New Device for Saliva-Based Health Monitoring at Home

Many people do not like having blood drawn, but this method still remains the gold standard for many diagnostic tests. According to the CDC, around 14 billion laboratory tests are performed annually in the United States alone,¹ with complete blood count being the most common type of test.²

Yet biomarkers are present in other bodily fluids, if we can measure them correctly. Saliva is a non-invasive option, but current analysis techniques are limited by the reliance on chromatography or lateral flow assays, which require expensive lab-based instruments operated by trained personnel and may offer only semiquantitative results.

To tackle this issue, a team of researchers from the United States and Canada began looking more deeply into electrochemical aptamer-based (EAB) biosensors. This reagent-less sensing platform allows for continuous and real-time measurements directly in undiluted, unstimulated whole saliva. In their proof-of-concept study, published in ACS Sensors, the team developed EAB biosensors capable of detecting glucose and adenosine monophosphate. Their findings indicate that EAB sensors can perform rapid and easy molecular measurements in saliva with extremely high sensitivity, capable of detecting incredibly small, almost microscopic amounts of these substances. Furthermore, these sensors can be cleaned and reused for up to a week if they are washed and kept in a phosphate-buffered saline solution at room temperature.

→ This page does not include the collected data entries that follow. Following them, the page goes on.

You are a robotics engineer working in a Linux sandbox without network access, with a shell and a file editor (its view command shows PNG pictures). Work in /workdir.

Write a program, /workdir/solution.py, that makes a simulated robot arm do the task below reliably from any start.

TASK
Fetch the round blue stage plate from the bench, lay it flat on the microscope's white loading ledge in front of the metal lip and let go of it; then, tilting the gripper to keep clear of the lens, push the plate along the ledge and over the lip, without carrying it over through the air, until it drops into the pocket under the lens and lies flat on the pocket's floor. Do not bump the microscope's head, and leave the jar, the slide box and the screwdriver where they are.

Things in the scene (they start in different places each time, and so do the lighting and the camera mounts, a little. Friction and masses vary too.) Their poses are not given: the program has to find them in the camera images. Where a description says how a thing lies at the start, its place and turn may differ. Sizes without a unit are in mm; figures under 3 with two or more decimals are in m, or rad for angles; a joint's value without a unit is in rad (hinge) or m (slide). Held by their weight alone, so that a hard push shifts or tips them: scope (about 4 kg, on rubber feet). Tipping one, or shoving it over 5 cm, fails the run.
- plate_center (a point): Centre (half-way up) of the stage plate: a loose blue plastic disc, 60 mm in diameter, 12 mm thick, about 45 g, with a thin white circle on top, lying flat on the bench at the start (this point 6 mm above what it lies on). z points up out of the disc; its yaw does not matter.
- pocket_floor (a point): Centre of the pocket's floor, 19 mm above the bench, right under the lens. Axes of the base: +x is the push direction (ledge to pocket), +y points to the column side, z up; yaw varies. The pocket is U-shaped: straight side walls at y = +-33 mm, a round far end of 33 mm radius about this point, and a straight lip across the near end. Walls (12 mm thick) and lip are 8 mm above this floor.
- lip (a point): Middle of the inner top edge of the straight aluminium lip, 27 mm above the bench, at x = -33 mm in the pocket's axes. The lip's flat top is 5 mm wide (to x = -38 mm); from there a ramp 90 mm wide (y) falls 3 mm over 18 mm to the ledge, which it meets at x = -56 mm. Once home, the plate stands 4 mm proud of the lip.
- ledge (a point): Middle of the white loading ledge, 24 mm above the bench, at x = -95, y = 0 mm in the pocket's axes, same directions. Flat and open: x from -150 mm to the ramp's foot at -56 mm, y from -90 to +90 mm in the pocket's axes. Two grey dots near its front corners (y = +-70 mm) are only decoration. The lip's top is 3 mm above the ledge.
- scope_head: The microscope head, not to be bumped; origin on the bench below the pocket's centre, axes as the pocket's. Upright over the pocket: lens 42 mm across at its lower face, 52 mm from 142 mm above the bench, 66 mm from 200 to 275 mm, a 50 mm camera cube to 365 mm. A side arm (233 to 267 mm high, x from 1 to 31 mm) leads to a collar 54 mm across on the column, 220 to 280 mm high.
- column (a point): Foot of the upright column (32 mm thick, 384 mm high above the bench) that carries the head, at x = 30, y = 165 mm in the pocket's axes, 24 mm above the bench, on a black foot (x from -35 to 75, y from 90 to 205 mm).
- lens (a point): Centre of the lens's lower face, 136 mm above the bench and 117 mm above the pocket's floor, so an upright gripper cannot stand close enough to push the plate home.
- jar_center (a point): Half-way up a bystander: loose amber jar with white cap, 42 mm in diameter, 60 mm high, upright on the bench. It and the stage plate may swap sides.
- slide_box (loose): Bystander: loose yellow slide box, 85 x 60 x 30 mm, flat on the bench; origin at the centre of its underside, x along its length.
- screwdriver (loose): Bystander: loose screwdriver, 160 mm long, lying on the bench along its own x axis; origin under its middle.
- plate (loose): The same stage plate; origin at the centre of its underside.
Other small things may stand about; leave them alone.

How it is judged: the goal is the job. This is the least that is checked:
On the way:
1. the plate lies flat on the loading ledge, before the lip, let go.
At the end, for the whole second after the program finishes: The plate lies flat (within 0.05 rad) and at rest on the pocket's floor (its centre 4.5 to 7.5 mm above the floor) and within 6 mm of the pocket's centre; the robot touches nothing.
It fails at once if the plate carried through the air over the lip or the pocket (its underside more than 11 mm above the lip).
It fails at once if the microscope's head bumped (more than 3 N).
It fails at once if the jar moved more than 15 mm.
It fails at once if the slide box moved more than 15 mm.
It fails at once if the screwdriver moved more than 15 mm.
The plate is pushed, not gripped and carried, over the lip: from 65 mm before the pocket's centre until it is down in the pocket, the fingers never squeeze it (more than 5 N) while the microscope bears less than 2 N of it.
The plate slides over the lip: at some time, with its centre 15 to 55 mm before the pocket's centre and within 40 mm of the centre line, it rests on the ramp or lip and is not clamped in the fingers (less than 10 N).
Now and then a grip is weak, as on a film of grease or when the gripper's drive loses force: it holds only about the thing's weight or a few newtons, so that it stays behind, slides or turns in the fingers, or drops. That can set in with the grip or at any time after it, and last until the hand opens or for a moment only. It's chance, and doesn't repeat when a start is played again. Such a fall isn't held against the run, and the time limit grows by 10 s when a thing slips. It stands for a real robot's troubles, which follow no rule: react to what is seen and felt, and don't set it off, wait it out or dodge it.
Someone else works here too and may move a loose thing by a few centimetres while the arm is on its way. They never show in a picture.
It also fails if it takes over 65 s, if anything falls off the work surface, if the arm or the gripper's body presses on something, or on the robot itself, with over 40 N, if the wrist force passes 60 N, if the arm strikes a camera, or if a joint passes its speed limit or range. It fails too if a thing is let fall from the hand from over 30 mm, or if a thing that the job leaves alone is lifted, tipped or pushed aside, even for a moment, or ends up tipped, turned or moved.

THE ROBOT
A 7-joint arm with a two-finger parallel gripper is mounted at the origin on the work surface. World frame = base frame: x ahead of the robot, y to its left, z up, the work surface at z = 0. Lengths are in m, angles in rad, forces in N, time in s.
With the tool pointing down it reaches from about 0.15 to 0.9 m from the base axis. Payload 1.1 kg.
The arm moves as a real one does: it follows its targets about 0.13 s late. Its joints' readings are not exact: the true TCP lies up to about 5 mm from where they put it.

A similar, previous study published in the journal sought to better understand the mechanisms underlying the signal drift of EAB sensors in whole blood.⁴ Signal drift occurs when a sensor's ability to accurately detect certain molecules gradually decreases over time, and it is a challenging obstacle to the deployment of EAB sensors within the living body. However, understanding the reasons for signal drift is crucial for helping researchers find workarounds. In this study, the team found that two main factors contribute to this loss of signal: the electrochemically driven removal of a specific layer on the sensor, and the obstruction caused by blood components. Identifying these causes is key for developing strategies that will improve the stability and reliability of EAB sensors and similar technologies when used within the body.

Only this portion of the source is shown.